Персонал приветливый и всегда рады случаю посмеяться. Говорят на английском. Если сразу не удавалось друг друга понять, все присутствующие заливались от хохота. В отеле много немцев и бельгийцев. На завтраке сидела как на острове. Народ говорит, а я не понимаю о чем и не вникаю. Мне это нравилось.
Пляж в соседнем отеле Капе Панва. Можно пешком через горку за 5 минут или на автобусе бесплатно. Ходит каждые 10 минут. Когда жарко - очень удобно. На пляж попадаешь через отель
и спускаешься на трамвайчике. В общем две пересадки. Это совершенно не напрягало, даже интересно. Пляж огромный, нет посторонних. Забытые вещи оставались на месте.

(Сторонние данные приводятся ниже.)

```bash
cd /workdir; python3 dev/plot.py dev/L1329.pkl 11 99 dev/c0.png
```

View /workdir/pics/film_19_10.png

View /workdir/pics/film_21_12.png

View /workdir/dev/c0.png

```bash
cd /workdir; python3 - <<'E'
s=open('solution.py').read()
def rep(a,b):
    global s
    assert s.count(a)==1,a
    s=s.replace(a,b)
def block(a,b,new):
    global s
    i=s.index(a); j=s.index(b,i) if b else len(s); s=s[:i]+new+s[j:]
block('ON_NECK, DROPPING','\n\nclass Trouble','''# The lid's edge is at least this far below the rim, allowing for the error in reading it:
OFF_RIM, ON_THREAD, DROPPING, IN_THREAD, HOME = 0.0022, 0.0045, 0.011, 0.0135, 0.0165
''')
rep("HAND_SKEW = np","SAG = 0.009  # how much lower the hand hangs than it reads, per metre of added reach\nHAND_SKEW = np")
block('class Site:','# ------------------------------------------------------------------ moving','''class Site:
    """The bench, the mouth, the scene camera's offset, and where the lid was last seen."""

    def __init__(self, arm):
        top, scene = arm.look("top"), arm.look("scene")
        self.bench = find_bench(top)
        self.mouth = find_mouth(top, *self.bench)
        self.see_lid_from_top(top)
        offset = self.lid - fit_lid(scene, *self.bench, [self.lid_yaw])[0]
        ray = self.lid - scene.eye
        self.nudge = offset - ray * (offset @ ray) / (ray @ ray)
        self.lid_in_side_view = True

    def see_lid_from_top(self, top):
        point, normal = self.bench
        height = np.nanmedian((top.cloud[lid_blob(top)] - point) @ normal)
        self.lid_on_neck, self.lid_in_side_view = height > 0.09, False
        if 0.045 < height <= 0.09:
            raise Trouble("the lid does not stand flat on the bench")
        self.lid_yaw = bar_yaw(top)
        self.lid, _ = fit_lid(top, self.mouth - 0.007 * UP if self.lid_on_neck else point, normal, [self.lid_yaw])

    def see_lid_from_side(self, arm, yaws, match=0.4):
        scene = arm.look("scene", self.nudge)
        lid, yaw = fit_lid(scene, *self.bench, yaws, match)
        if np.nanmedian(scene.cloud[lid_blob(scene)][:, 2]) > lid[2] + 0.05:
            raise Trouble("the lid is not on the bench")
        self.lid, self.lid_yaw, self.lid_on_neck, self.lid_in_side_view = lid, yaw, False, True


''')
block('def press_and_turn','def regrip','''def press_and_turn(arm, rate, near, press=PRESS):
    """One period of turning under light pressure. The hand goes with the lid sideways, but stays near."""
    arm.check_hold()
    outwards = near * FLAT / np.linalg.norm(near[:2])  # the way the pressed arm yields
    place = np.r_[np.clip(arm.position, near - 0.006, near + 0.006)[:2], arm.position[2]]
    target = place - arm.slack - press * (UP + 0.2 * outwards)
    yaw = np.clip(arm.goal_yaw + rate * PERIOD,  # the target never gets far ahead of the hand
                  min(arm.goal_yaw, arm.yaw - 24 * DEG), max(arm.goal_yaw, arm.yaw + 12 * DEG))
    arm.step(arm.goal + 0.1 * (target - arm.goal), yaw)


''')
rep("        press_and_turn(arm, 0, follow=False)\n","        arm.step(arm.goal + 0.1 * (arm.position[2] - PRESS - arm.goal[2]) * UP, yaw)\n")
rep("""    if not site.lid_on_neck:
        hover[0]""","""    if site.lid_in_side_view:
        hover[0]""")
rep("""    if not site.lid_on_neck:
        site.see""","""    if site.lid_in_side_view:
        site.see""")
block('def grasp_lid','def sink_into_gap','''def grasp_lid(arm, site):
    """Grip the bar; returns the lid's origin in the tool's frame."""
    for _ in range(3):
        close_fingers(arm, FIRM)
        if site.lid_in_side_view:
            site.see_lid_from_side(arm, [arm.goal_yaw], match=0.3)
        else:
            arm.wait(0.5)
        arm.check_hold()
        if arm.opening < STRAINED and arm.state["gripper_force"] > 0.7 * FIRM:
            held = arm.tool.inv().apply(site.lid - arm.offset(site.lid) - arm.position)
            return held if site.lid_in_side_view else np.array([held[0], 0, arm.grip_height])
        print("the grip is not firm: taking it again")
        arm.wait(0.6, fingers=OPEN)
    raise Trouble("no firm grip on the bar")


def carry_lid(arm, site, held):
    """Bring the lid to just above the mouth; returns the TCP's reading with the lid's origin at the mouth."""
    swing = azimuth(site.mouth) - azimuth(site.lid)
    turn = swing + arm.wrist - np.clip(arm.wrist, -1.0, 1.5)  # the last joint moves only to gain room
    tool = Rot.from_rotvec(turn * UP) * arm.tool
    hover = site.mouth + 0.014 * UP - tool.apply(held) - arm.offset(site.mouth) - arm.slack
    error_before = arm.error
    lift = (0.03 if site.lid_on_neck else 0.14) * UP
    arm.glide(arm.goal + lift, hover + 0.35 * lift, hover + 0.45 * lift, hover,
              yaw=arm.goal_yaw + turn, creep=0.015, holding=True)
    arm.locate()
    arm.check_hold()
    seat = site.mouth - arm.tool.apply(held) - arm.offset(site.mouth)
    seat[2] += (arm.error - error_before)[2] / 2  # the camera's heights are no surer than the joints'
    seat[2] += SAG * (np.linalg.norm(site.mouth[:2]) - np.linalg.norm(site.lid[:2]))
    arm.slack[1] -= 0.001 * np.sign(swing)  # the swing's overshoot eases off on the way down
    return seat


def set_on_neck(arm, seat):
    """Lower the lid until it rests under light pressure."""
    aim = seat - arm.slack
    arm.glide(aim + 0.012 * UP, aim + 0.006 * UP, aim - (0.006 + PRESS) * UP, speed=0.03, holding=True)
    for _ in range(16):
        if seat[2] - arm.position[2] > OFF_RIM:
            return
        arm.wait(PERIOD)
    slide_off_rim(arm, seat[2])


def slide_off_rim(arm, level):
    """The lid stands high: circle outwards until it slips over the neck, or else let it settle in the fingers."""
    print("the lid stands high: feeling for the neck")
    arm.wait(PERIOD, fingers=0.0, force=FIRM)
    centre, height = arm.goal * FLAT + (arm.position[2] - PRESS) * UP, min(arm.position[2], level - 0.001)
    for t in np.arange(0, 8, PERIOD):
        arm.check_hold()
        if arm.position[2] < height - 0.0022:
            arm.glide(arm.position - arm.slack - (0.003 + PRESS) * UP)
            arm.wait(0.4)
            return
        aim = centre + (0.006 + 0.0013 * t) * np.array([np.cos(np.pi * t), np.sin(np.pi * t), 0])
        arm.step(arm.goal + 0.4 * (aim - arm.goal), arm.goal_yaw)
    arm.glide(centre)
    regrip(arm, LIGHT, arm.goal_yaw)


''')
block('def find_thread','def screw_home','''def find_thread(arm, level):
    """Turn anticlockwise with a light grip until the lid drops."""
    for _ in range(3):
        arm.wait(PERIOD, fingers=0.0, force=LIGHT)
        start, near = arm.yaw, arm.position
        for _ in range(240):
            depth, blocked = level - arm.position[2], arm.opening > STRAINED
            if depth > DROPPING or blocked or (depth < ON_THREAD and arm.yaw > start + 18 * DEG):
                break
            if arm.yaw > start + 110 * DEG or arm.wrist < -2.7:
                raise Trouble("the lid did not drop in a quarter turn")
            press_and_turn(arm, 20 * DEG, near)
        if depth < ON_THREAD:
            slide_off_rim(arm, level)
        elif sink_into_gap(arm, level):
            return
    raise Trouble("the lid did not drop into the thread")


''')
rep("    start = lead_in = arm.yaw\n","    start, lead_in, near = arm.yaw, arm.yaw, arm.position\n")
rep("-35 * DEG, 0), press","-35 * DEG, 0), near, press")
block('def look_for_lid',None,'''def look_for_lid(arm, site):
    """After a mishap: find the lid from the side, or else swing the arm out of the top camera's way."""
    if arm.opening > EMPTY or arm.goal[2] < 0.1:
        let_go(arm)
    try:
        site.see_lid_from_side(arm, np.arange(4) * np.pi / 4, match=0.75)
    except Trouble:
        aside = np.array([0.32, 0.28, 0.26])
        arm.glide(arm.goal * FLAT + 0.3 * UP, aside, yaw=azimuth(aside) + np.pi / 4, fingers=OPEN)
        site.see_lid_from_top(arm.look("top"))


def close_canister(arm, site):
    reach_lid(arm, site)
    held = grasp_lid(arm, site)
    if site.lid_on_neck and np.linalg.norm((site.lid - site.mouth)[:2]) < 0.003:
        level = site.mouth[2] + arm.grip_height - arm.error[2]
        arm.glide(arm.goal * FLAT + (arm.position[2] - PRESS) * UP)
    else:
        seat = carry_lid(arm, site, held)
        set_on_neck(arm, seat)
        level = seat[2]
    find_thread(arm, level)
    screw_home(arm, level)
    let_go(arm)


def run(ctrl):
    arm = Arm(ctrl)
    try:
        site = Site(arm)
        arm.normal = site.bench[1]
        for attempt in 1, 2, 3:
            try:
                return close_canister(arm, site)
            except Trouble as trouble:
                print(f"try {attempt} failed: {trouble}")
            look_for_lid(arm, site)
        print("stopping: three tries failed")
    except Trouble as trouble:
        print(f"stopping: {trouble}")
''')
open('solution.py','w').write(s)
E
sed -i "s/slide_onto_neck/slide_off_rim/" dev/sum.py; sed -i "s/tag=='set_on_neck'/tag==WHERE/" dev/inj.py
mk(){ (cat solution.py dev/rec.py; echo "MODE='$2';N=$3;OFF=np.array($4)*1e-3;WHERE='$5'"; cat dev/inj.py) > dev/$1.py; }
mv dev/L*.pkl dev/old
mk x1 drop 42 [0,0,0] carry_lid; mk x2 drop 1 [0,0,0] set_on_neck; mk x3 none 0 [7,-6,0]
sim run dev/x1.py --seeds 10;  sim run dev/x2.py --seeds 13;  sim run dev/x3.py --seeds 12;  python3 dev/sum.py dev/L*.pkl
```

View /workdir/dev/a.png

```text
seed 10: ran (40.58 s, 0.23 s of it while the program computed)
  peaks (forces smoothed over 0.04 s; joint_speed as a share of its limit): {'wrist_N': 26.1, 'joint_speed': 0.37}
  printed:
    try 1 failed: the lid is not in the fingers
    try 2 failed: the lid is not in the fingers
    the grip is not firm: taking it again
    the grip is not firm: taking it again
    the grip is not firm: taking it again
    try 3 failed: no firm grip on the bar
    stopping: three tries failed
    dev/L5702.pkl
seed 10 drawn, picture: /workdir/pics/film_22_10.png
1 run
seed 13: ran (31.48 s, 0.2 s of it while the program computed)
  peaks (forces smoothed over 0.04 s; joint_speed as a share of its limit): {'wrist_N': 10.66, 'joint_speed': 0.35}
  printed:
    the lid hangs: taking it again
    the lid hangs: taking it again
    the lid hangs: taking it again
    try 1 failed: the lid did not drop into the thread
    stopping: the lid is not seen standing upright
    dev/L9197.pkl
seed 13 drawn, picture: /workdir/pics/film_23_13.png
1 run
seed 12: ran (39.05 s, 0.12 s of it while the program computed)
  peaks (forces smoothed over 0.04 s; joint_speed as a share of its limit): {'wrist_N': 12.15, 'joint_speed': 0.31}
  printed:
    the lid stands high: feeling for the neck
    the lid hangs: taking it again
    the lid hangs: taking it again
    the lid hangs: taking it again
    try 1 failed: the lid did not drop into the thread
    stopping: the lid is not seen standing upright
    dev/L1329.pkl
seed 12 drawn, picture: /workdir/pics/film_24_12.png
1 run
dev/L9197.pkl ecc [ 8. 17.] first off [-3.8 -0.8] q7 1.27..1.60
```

Всегда есть шезлонги. Я познакомилась из соседнего отеля с двумя дамами и мы с ними облюбовали шезлонги под раскидистым деревом. Они всегда были в нашем распоряжении.
Вода чистая. Можно, заплыв на глубину, рассматривать кораллы. Когда отлив, ходили по специальной дорожке и любовались рыбами. Расписание приливов есть в отеле.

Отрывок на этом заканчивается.